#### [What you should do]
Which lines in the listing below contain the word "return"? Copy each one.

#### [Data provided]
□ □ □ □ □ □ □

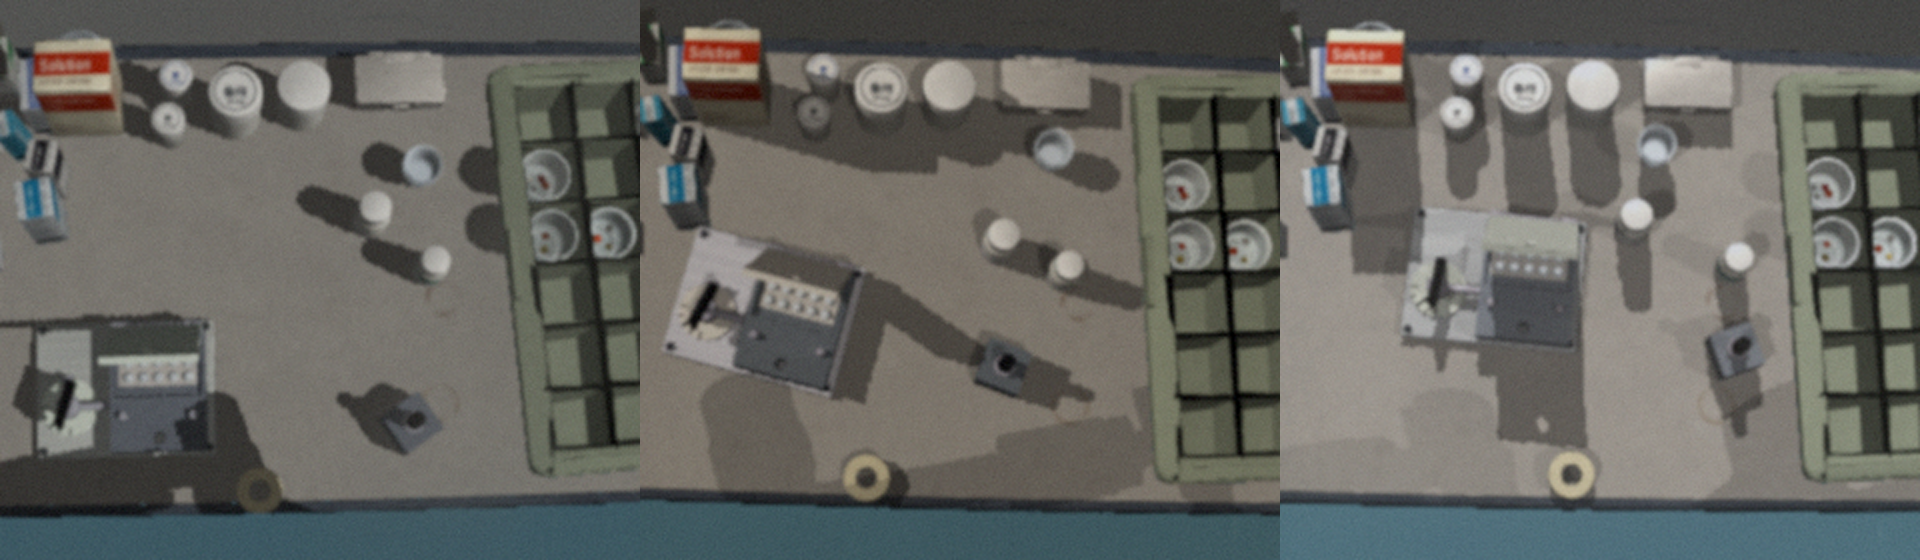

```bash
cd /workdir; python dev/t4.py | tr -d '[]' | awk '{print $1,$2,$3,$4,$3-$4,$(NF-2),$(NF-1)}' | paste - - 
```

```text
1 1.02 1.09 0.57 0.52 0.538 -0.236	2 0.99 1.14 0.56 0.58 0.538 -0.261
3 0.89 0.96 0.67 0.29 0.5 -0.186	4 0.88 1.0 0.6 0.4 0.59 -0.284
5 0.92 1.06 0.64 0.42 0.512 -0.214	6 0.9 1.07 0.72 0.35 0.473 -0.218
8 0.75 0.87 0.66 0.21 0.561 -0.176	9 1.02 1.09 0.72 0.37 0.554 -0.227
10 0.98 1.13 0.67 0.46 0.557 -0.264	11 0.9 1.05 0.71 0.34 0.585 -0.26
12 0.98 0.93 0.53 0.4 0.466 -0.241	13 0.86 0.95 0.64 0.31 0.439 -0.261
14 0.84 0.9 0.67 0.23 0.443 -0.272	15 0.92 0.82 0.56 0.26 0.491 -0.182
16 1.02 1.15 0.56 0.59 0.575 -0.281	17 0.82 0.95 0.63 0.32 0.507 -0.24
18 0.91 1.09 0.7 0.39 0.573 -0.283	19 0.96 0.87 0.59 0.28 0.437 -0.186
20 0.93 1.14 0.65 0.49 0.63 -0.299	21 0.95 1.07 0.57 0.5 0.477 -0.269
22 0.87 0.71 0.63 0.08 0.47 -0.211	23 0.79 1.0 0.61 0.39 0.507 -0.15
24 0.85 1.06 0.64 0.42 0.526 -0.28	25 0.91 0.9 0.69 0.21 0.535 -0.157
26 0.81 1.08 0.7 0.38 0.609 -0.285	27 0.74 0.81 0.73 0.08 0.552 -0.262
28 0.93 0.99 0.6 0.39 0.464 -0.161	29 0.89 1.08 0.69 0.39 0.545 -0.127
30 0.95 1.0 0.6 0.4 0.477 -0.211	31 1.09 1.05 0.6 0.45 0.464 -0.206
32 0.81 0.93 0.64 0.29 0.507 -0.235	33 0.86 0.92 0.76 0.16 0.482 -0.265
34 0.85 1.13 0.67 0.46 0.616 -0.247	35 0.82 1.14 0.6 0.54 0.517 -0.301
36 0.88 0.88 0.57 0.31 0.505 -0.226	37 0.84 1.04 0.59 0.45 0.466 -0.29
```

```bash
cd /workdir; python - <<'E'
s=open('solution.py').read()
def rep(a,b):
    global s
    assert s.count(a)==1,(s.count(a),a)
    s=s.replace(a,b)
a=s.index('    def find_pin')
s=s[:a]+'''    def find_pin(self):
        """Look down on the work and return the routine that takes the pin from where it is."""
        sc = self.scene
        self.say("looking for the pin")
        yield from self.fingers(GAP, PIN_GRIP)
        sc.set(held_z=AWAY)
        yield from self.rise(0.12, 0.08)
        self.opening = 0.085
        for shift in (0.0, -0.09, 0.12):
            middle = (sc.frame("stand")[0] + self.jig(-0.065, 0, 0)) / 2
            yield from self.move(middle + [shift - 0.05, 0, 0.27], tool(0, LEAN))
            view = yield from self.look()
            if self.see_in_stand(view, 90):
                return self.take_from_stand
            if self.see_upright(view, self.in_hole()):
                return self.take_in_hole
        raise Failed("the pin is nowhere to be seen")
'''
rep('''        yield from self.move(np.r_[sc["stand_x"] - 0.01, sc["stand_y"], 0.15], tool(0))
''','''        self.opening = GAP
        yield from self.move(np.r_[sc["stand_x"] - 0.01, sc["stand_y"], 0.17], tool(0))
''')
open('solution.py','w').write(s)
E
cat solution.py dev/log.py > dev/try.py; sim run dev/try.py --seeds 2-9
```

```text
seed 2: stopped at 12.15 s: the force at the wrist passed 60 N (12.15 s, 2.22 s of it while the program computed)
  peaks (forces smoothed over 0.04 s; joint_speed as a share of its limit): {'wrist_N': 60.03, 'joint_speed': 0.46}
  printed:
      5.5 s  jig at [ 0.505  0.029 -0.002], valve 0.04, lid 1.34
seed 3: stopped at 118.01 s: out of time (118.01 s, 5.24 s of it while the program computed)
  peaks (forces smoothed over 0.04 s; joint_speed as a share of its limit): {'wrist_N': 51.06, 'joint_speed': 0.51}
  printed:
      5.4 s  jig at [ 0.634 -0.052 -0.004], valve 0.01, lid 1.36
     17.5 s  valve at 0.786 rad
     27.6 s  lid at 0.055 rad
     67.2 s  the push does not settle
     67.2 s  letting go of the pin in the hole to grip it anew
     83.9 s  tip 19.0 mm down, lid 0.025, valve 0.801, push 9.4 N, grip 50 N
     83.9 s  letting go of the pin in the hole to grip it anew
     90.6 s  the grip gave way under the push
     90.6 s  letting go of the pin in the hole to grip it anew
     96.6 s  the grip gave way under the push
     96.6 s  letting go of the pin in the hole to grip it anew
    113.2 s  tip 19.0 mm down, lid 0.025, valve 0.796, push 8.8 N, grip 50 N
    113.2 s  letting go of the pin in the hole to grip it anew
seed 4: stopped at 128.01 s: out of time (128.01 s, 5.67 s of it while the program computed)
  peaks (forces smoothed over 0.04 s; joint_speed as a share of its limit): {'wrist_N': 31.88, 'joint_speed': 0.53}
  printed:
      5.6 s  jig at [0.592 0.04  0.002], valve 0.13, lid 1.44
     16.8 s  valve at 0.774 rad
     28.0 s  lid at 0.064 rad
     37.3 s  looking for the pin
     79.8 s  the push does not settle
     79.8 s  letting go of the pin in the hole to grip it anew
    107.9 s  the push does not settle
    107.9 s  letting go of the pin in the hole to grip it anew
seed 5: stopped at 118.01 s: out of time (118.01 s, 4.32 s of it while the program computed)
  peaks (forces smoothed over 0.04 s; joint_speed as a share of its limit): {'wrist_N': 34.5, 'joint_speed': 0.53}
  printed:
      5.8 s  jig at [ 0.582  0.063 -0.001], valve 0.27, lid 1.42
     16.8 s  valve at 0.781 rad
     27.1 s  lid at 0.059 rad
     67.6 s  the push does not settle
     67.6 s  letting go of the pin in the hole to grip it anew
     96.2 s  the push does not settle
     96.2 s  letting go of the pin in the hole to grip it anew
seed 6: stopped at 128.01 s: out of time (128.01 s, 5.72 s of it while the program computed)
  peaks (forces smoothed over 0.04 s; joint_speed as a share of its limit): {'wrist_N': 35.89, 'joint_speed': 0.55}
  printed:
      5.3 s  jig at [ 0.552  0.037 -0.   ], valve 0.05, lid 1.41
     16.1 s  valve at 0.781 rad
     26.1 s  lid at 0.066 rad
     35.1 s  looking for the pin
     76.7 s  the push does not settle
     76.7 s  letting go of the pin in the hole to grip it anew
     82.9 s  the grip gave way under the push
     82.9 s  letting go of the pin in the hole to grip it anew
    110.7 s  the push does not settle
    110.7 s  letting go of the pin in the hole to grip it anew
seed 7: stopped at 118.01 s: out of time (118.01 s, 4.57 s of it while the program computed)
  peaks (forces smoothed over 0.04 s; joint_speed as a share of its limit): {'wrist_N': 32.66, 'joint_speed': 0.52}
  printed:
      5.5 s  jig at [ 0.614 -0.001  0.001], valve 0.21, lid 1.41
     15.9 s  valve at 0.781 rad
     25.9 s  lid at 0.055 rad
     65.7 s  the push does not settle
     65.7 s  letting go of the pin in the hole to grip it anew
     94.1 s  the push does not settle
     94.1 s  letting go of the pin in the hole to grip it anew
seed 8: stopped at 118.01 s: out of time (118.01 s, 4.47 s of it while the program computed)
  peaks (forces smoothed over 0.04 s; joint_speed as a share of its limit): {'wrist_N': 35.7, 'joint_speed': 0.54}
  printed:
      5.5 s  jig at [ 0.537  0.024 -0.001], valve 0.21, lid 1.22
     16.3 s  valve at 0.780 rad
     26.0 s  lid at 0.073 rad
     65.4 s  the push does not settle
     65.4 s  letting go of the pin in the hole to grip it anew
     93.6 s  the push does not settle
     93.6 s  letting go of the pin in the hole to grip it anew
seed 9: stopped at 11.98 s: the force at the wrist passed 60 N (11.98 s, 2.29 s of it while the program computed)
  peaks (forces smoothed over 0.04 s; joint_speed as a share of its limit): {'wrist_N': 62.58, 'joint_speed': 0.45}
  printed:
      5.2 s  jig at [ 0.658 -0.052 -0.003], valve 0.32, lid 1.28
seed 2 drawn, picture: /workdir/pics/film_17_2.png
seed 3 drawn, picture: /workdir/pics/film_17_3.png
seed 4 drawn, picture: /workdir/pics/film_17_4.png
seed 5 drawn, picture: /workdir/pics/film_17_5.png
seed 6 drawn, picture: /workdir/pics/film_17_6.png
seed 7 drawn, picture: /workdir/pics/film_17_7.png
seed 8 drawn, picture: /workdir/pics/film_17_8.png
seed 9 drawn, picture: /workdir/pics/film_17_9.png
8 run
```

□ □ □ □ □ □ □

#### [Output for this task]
        """Look down on the work and return the routine that takes the pin from where it is."""
                return self.take_from_stand
                return self.take_in_hole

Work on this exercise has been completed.